Google Testing New Algorithms

Posted on the 10th February 2016

Earlier this week there was some chatter about Google testing new algorithms. While this early speculation of a new algorithm roll-out proved to be false, there does appear to be some testing going on in the wild.

Many webmasters have reported seeing their rankings bounce up and down over the second week of January, and both Mozcast and SERP Metrics have reported seeing changes in rankings. While it is unlikely that these changes relate to the roll-out of a new version of the Penguin algorithm, Google has been working on a lot of smaller updates, as well as continuing its focus on mobile traffic.

Incremental Updates

Google updates its algorithm around 600 times per year, although individual updates tend to be relatively small and affect a tiny percentage of search queries. However, it does occasionally roll out larger updates, with Penguin, Panda, Hummingbird and Mobilegeddon all being good examples.

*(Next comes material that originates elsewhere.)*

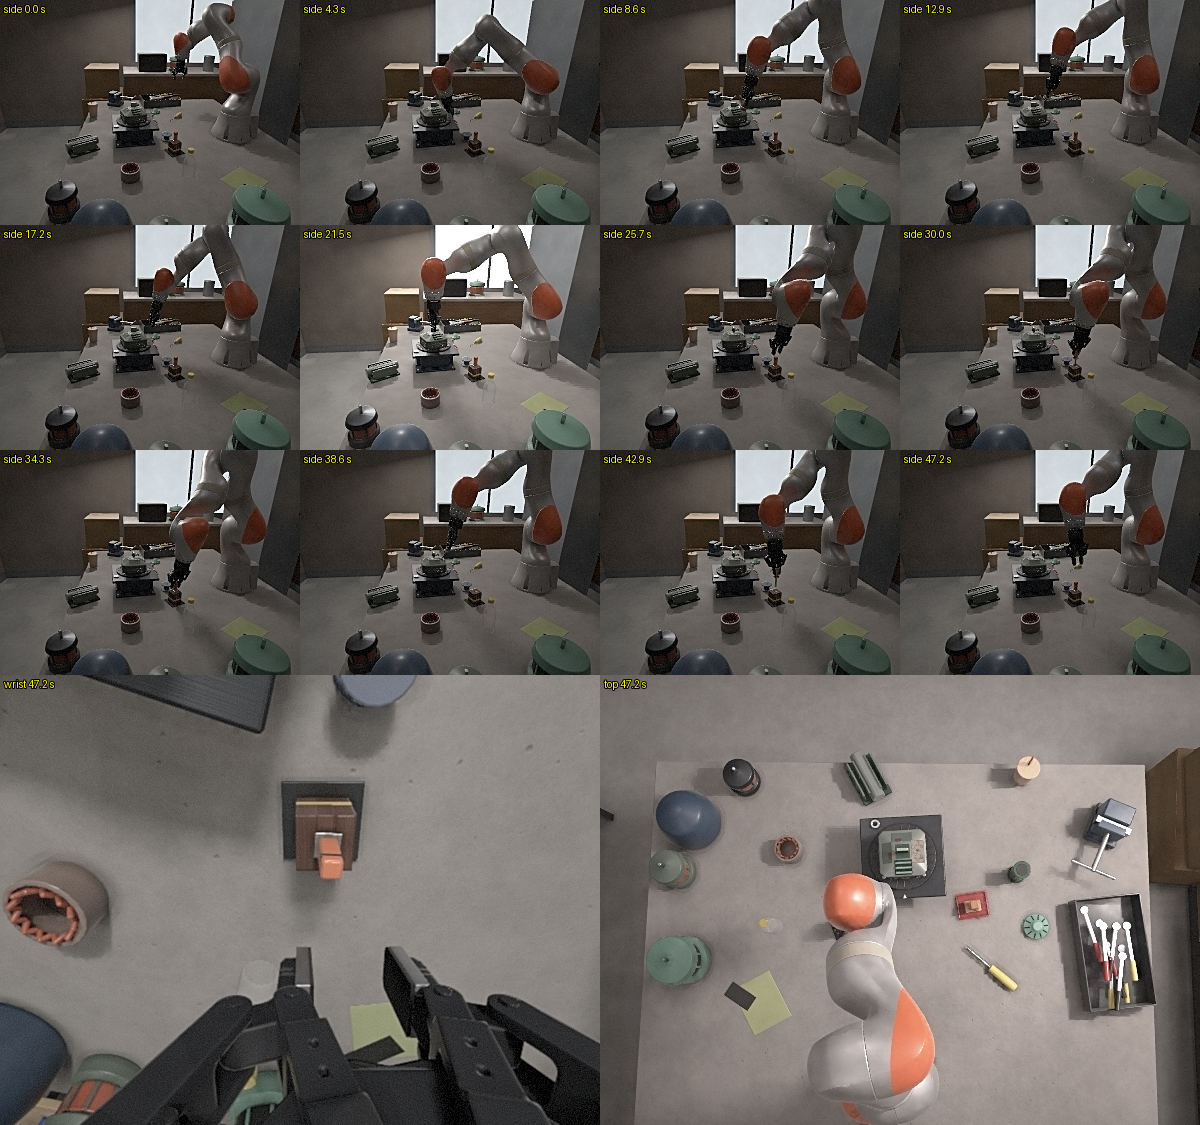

This year, however, Google is focused on its learning AI – RankBrain, and similar enhancements which aim to understand how users engage with the web. It is even working on an algorithm which aims to predict whether students are likely to answer questions in an exam correctly. This uses something called Deep Knowledge Tracing, which aims to understand how students learn, and how they are likely to answer questions based upon their understanding of a subject.

A Learning Search AI

For academia, this new algorithm will help to better serve students by giving them the resources that they require. For consumers, this represents the ultimate understanding of searcher intent. If Google knows what people know about a product, and can guess what they are thinking about and are interested in, they can be presented with the resources that they need, rather than the resources that they asked for.

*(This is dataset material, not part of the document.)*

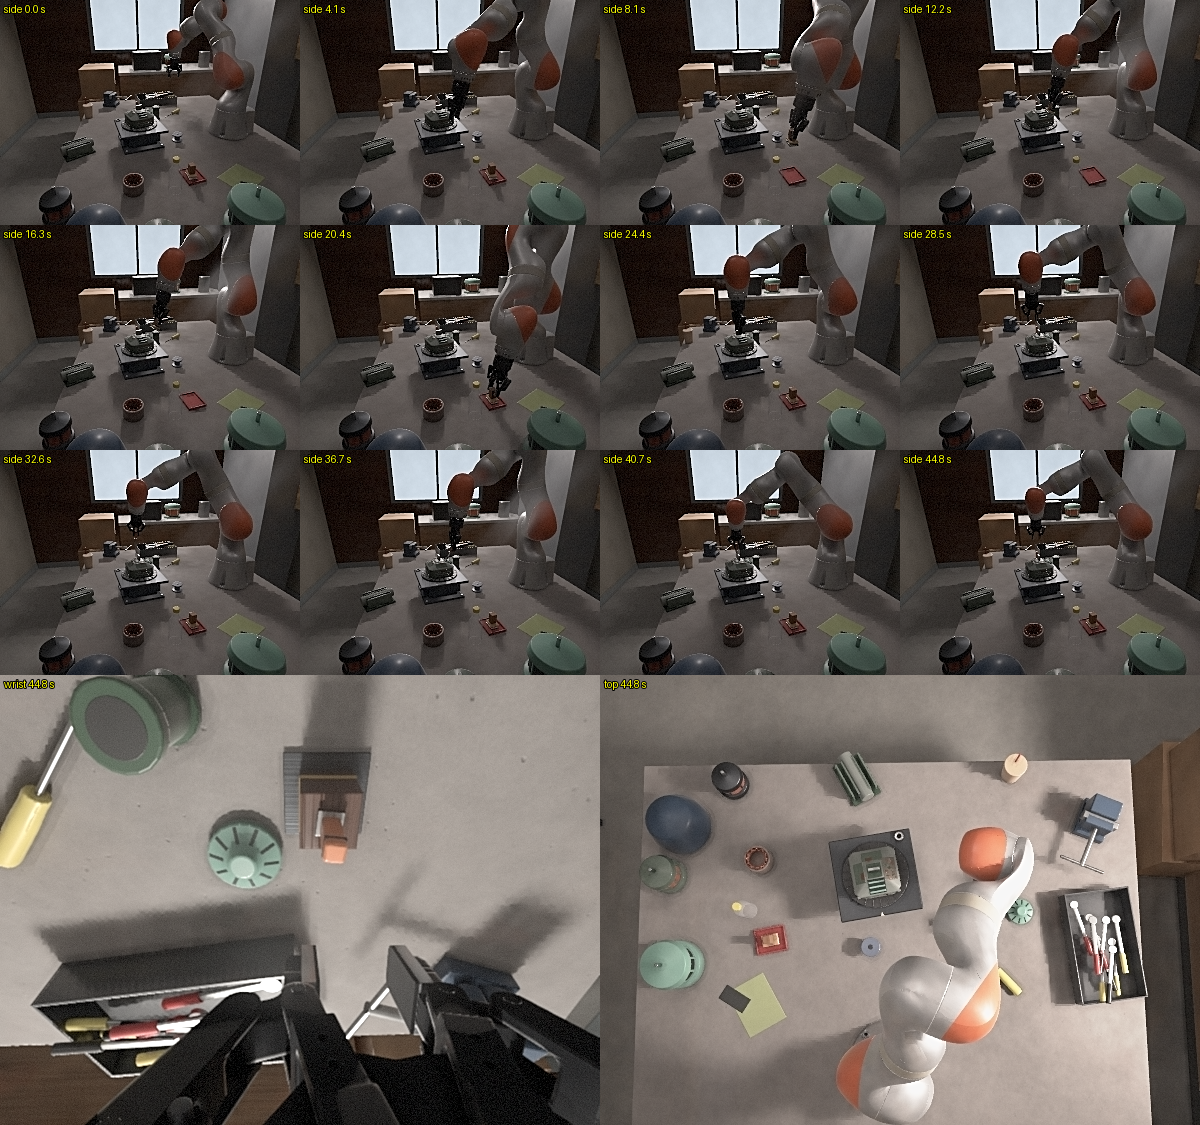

RankBrain is a major step towards this, and makes Google provide better results for unique queries; natural language requests that have never before been searched for. These queries represent a significant percentage of Google’s traffic, and with this new algorithm Google can now take far better guesses at what the searcher is interested in, and what information they should have presented to them.

Webmasters who offer detailed, content-rich pages that answer a buyer’s most common questions will be in a strong position to benefit from RankBrain, and may even have their content appear in the answer box at the top of the SERPs.